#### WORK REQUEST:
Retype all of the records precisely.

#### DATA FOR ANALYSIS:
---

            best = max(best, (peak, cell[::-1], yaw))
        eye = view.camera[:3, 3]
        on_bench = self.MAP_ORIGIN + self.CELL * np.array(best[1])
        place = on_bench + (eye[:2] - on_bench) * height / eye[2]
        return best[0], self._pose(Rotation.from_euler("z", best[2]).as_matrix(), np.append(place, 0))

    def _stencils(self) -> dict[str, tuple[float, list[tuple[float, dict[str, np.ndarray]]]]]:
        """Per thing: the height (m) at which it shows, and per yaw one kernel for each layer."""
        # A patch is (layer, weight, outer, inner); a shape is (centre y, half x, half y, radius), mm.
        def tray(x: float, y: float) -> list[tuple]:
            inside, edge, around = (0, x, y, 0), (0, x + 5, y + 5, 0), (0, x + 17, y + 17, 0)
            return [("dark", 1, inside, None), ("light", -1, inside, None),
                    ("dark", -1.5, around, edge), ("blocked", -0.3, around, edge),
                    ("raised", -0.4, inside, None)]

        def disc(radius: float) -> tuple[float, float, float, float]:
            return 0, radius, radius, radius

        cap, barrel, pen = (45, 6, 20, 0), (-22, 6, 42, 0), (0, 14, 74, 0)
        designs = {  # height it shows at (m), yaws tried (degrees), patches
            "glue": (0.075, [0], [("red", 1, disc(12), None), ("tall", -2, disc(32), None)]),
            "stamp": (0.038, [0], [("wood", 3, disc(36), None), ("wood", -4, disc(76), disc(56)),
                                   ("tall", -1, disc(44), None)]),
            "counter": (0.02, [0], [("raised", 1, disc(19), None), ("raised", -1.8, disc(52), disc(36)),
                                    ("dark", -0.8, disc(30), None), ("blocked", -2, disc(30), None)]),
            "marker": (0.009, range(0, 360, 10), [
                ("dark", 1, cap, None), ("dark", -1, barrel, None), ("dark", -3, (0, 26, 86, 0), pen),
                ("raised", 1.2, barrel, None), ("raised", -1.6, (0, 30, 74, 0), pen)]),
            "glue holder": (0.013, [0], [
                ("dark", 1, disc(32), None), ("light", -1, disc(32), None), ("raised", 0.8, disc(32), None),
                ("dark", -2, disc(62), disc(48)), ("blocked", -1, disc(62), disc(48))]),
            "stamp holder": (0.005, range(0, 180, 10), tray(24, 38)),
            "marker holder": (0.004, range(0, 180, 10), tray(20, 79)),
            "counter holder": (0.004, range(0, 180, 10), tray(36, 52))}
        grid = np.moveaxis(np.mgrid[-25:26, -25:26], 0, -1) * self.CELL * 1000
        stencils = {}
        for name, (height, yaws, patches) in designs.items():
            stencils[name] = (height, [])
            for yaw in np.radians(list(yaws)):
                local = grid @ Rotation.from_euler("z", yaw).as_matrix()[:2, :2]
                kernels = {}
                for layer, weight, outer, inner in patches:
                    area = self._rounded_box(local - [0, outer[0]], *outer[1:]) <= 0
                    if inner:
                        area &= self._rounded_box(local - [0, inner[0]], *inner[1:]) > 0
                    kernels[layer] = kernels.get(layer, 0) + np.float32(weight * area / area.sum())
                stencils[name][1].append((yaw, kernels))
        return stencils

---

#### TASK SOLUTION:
            best = max(best, (peak, cell[::-1], yaw))
        eye = view.camera[:3, 3]
        on_bench = self.MAP_ORIGIN + self.CELL * np.array(best[1])
        place = on_bench + (eye[:2] - on_bench) * height / eye[2]
        return best[0], self._pose(Rotation.from_euler("z", best[2]).as_matrix(), np.append(place, 0))

    def _stencils(self) -> dict[str, tuple[float, list[tuple[float, dict[str, np.ndarray]]]]]:
        """Per thing: the height (m) at which it shows, and per yaw one kernel for each layer."""
        # A patch is (layer, weight, outer, inner); a shape is (centre y, half x, half y, radius), mm.
        def tray(x: float, y: float) -> list[tuple]:
            inside, edge, around = (0, x, y, 0), (0, x + 5, y + 5, 0), (0, x + 17, y + 17, 0)
            return [("dark", 1, inside, None), ("light", -1, inside, None),
                    ("dark", -1.5, around, edge), ("blocked", -0.3, around, edge),
                    ("raised", -0.4, inside, None)]

        def disc(radius: float) -> tuple[float, float, float, float]:
            return 0, radius, radius, radius

        cap, barrel, pen = (45, 6, 20, 0), (-22, 6, 42, 0), (0, 14, 74, 0)
        designs = {  # height it shows at (m), yaws tried (degrees), patches
            "glue": (0.075, [0], [("red", 1, disc(12), None), ("tall", -2, disc(32), None)]),
            "stamp": (0.038, [0], [("wood", 3, disc(36), None), ("wood", -4, disc(76), disc(56)),
                                   ("tall", -1, disc(44), None)]),
            "counter": (0.02, [0], [("raised", 1, disc(19), None), ("raised", -1.8, disc(52), disc(36)),
                                    ("dark", -0.8, disc(30), None), ("blocked", -2, disc(30), None)]),
            "marker": (0.009, range(0, 360, 10), [
                ("dark", 1, cap, None), ("dark", -1, barrel, None), ("dark", -3, (0, 26, 86, 0), pen),
                ("raised", 1.2, barrel, None), ("raised", -1.6, (0, 30, 74, 0), pen)]),
            "glue holder": (0.013, [0], [
                ("dark", 1, disc(32), None), ("light", -1, disc(32), None), ("raised", 0.8, disc(32), None),
                ("dark", -2, disc(62), disc(48)), ("blocked", -1, disc(62), disc(48))]),
            "stamp holder": (0.005, range(0, 180, 10), tray(24, 38)),
            "marker holder": (0.004, range(0, 180, 10), tray(20, 79)),
            "counter holder": (0.004, range(0, 180, 10), tray(36, 52))}
        grid = np.moveaxis(np.mgrid[-25:26, -25:26], 0, -1) * self.CELL * 1000
        stencils = {}
        for name, (height, yaws, patches) in designs.items():
            stencils[name] = (height, [])
            for yaw in np.radians(list(yaws)):
                local = grid @ Rotation.from_euler("z", yaw).as_matrix()[:2, :2]
                kernels = {}
                for layer, weight, outer, inner in patches:
                    area = self._rounded_box(local - [0, outer[0]], *outer[1:]) <= 0
                    if inner:
                        area &= self._rounded_box(local - [0, inner[0]], *inner[1:]) > 0
                    kernels[layer] = kernels.get(layer, 0) + np.float32(weight * area / area.sum())
                stencils[name][1].append((yaw, kernels))
        return stencils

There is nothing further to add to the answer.